Energy demand is rising in parallel. As AI systems move from experimentation into production, data centres are becoming one of the fastest‑growing consumers of electricity. In major digital hubs such as Karnataka, Maharashtra, Tamil Nadu, Telangana, und Uttar Pradesh, data centres could add multiple gigawatts of peak power demand by 2030.
Yet power and compute tell only part of the story.
From compute-first to data-first thinking
AI discussions often centre on GPUs and processing power. These components matter—but they do not store value. Compute doesn’t retain, memory doesn’t preserve, and networking doesn’t hold knowledge. Storage does.
What India stores is also changing. Beyond training datasets and inference inputs, AI generates massive volumes of outputs: content, code, logs, embeddings, analytics, synthetic data, and digital twins. This data accumulates continuously and must remain accessible, protected, and economically viable over time to scale and improve effectively.
Running an AI model is no longer the hardest part. Managing what comes after is. That is where storage stops being a support function and becomes the foundation that the entire AI stack depends on.
AI infrastructure is a data system, not a single tier
What might have worked in small deployments can break at AI scale. Modern AI data centres are not built on a single storage layer; they are tiered systems, aligned to workload requirements, access patterns, and data lifecycle stages.
High-performance tiers support active training and inference where immediacy matters. Capacityoptimised tiers store the bulk of the retained data like logs, outputs, embeddings, historical context, backups and compliance records that also grow over time.

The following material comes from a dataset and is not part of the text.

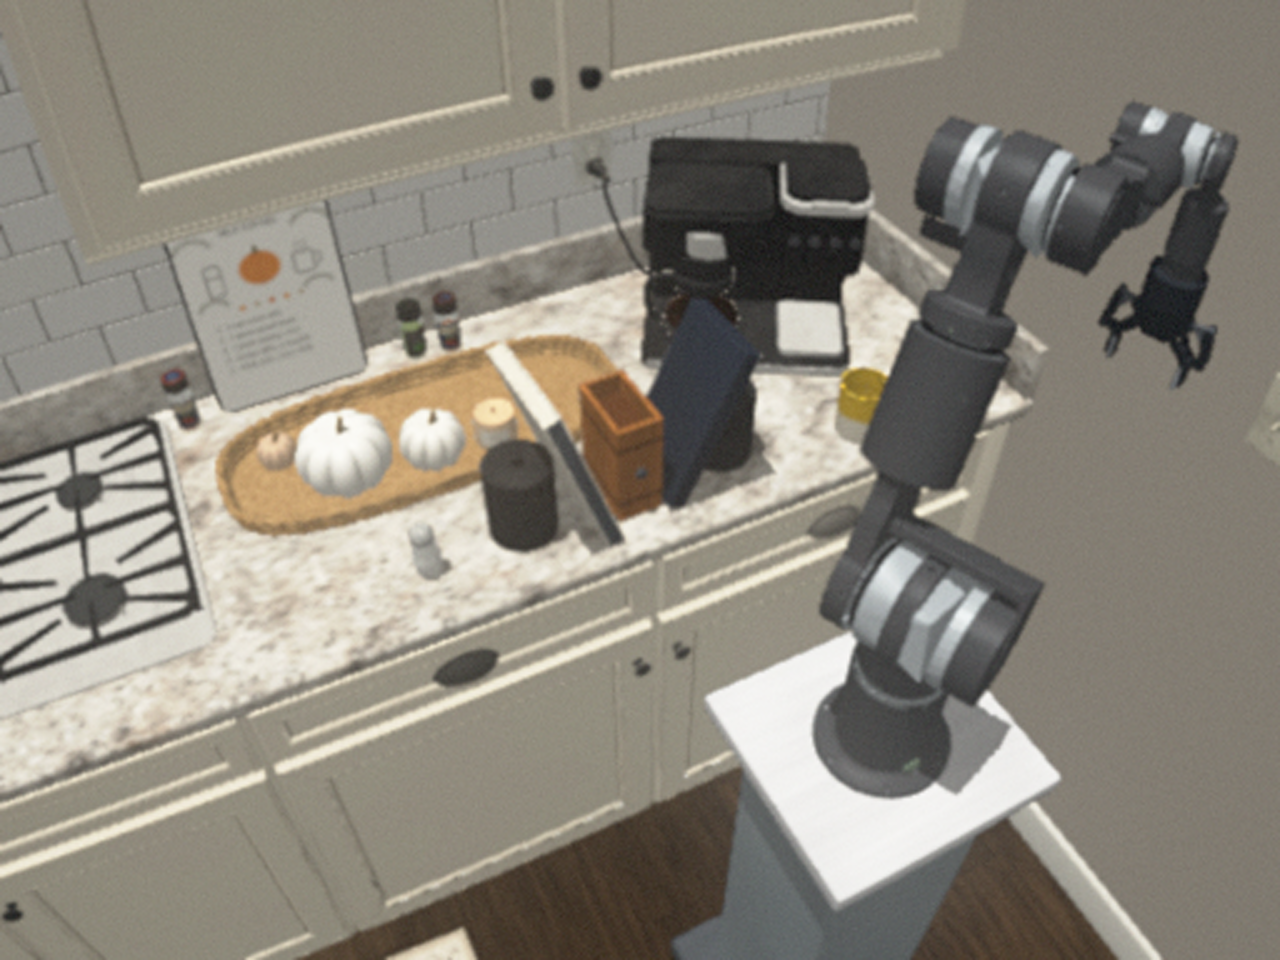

Treating storage as a single tier may work briefly, but it can quickly become inefficient, expensive, and fragile if not designed appropriately. Designing across the storage continuum is what allows India’s AI infrastructure to scale sustainably, efficiently and cost-effectively. At this level, storage architecture is no longer a technical detail. It is a strategic design decision that forms the foundation of AI.
Redefining performance for India’s AI scale
Another consideration to fully unlock India’s AI momentum is that performance means more than speed. Availability, resilience, and economics matter just as much. If data cannot scale efficiently and be reliably accessed, the system fails – regardless of how much compute capacity is deployed.

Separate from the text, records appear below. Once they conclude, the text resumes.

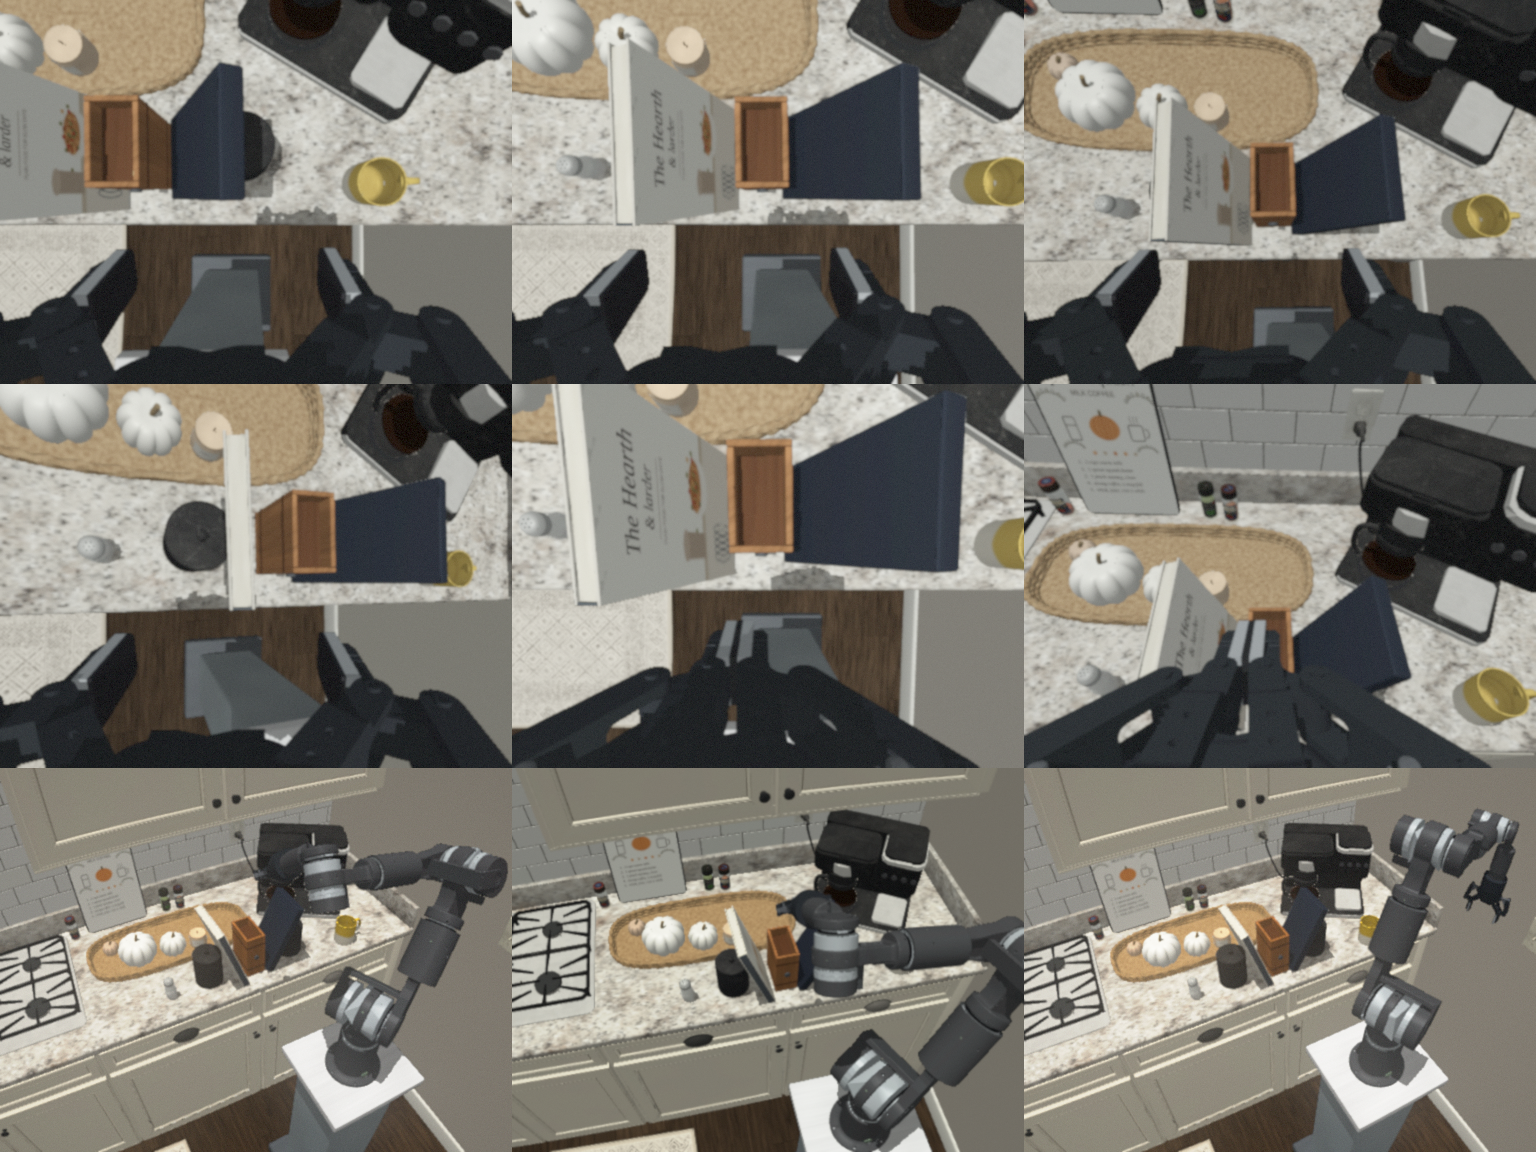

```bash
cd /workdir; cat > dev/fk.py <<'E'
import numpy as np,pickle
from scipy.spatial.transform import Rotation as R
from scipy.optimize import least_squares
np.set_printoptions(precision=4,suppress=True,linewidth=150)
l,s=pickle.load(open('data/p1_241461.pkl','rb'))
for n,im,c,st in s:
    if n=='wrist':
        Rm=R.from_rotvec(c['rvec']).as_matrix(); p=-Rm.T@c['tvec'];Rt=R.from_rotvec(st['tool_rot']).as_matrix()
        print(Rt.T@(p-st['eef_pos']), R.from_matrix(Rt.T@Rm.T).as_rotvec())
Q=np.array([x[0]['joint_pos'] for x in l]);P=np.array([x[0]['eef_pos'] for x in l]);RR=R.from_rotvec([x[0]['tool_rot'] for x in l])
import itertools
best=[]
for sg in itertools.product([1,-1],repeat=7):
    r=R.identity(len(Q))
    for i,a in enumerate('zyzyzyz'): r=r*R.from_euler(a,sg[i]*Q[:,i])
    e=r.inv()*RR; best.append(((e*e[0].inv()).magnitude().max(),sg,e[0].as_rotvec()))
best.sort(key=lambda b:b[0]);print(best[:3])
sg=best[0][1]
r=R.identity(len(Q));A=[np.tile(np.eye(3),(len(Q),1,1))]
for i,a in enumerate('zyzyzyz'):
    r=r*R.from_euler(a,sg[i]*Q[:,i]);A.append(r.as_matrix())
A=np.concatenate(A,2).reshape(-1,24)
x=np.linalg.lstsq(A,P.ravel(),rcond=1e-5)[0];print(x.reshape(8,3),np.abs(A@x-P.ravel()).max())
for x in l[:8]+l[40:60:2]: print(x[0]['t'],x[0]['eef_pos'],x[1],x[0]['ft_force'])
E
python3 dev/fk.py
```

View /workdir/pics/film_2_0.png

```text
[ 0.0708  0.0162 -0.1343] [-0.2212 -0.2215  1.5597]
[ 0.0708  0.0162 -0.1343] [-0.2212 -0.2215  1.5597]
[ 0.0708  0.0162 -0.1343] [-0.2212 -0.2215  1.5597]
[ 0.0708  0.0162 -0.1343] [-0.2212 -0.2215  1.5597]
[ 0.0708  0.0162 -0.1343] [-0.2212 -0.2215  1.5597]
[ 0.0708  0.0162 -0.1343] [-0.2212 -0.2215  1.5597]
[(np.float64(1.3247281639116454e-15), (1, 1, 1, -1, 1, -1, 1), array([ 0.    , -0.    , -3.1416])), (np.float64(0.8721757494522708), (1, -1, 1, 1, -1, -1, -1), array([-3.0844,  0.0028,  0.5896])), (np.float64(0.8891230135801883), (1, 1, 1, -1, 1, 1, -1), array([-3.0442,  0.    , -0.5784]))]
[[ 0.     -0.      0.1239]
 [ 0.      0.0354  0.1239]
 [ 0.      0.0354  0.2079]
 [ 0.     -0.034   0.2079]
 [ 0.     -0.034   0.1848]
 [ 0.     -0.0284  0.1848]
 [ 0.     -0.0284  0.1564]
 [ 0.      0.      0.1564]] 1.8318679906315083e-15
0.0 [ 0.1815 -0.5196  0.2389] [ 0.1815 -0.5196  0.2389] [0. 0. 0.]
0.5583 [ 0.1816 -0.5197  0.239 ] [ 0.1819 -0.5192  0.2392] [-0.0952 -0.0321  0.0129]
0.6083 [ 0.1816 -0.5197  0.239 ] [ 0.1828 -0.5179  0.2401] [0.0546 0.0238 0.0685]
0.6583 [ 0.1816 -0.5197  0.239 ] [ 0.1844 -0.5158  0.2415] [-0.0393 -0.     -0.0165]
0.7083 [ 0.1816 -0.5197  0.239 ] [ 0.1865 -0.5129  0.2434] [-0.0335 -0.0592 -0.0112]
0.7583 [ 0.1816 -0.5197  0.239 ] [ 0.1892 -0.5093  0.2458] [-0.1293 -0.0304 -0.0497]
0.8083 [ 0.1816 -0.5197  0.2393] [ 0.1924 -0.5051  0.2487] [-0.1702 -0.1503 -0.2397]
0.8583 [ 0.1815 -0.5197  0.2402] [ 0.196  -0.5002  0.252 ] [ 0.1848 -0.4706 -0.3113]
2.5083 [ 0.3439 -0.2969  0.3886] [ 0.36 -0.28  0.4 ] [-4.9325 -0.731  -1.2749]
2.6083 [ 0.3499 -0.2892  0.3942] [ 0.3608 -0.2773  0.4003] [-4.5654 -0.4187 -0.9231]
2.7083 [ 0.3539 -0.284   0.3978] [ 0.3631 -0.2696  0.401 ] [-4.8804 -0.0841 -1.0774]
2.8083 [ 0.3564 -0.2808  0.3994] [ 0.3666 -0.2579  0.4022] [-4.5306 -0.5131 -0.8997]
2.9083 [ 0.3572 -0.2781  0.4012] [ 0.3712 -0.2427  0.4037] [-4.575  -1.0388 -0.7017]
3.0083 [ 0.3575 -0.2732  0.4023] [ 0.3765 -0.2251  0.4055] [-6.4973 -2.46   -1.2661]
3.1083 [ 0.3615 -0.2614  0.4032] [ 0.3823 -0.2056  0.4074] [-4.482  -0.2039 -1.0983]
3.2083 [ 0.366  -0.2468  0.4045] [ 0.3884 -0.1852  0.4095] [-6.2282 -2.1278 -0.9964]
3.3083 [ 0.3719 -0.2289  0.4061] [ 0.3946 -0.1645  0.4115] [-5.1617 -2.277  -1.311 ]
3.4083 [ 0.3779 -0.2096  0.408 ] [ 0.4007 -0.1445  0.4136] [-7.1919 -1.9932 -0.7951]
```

It is important to understand that with AI at scale, threats, system or device failure is possible. Parts can fail, nodes can drop, and bad actors can emerge, so data must be continuously protected in the background. That is why resilience should not be bolted on later but must be designed in from day one.
Here, the entire system must work together on how data is stored, moved, protected, and recovered across a distributed environment to work effectively. Even when no one is actively using it, data is constantly being written, replicated, and optimised to control costs and ensure durability. It’s a subtle shift in thinking, but a decisive one.
India’s AI future will be built on storage
India’s path to becoming a global AI powerhouse can be defined not just by how fast it builds, but by how intelligently it scales. As data volumes surge and AI moves into real-world deployment, the challenge is no longer compute and capacity alone. It is all about data and building AI data systems that are sustainable, efficient, and resilient at scale.
Storage is the strategic foundation and cannot be treated as an afterthought. The data centres that power India’s AI ambitions will be those designed for what comes next, treating storage as core infrastructure rather than background plumbing. Because in an AI-driven data economy like India, how you store and manage data determines how far and how fast you can go with your ambitions.